The digital front door in healthcare is undoubtedly part of the ‘best experience’ eco-system, but it is not solely the panacea for the best patient experience. Why? Because healthcare is a personalized situation. We aren’t selling perishable airline seats traveling between Akron and Kansas City; we are in the business of healthcare. Our health situations are personal and occasionally complicated. Sometimes it is more reassuring to speak with a real person as opposed to a bot, even for digital natives! 

The telephone remains the primary contact point for patients and health organizations. Call centers, contact centers and telephone agents remain a staple in most health systems to manage day-to-day inquiries, complicated situations, health questions, care navigation and other items. Can some of this load shift from a call center to a digital platform (like the airlines)? Sure. But unlike the airlines, there is still a heavier load coming through a call center for healthcare. This may never change and perhaps it should not change to preserve human touch in a business that is so personal.

With that said, envision a ‘best experience’ eco-system as a hybrid of physical and digital pathways. The physical pathways transition to digital pathways in a patient’s journey (with some back and forth). For example, a patient is given a cancer diagnosis. She is scared, uncertain about the next steps and really wants to talk with someone that understands the oncology journey and can answer her questions. The patient places a call to the health organization where a real person answers the phone with empathy for the patient’s situation, and immediately connects her to an oncology specialist assigned to support patient navigation for her diagnosis. The specialist forms a relationship with the patient, answers her questions, provides online resources and assists her with setting up initial diagnostics and specialist visits. The oncology navigator sends a text to the patient’s cell phone (with permission) with a link to resources, appointment scheduling and a number to call back anytime for questions (enter the digital front door).
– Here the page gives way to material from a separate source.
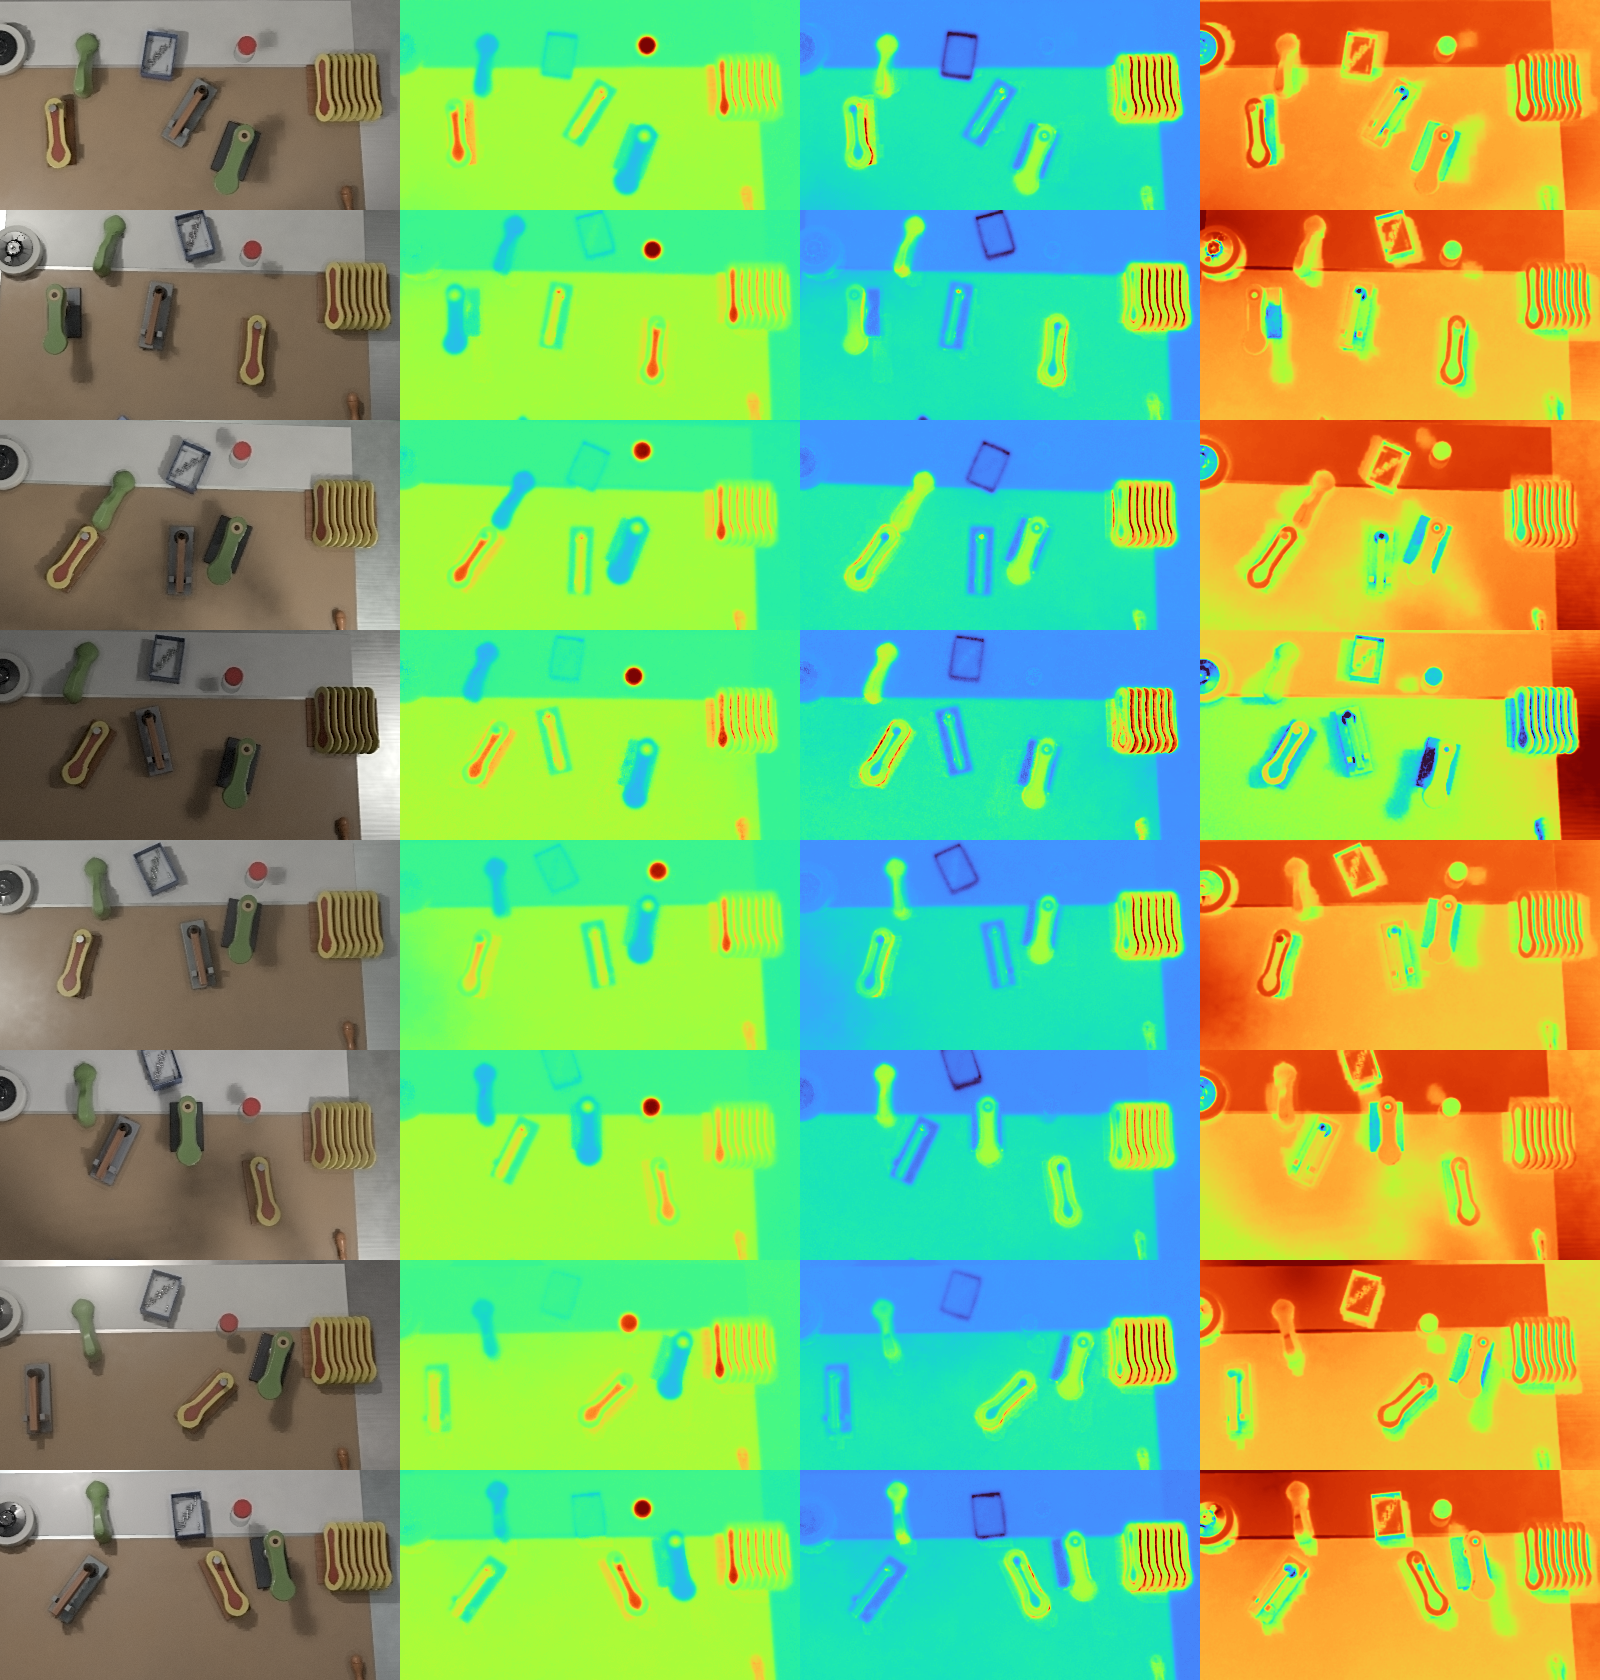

The patient becomes comfortable with digital navigation and manages part of her journey online (appointments, health records, information sharing, prescription refills, provider Q&A, others).  When the patient receives a critical result that inspires questions (or fear), she calls the health provider and has a consistent experience getting connected to the oncology navigator to get questions answered and navigate through the next steps in her care journey. The patient finishes treatment and enters remission, but she needs annual diagnostics for monitoring and preventative health maintenance. She receives a text (checking in with her) with a link to set up her annual diagnostic appointment via the digital front door. In the following year, she receives the text again, but forgot to set up her appointments. The patient’s absence is noted by automation within the digital front door and following a few digital nudges, she is called by a real person (care navigator) to ensure her maintenance appointments and diagnostics are completed. 

The oncology scenario demonstrates how both physical and digital pathways can be combined to create an optimal experience (based on preference) for personal care orchestration. This should be easy, right? Not exactly. Health organizations that have developed similar processes haven’t done this overnight. The processes and design to make this work are curated over a term that ranges from months to years. The economics of the design can be difficult if automation and technology are suboptimal. On the other end of the spectrum, some health organizations maintain the status quo with a bare minimum call center (seen as a cost center, not an engagement or experience hub) staffed with minimally skilled agents that aren’t provided toolsets or training to be successful. Turnover is high and agent satisfaction and engagement is low. Imagine, you have been diagnosed with complex disease and your first interaction with a health organization is a call center agent that doesn’t have the skills, resources or training to help you. Patients (and agents) deserve better support from health organizations. Personal care orchestration and low-friction experience must be a priority for patients. Let’s give patients what they deserve, the best experience!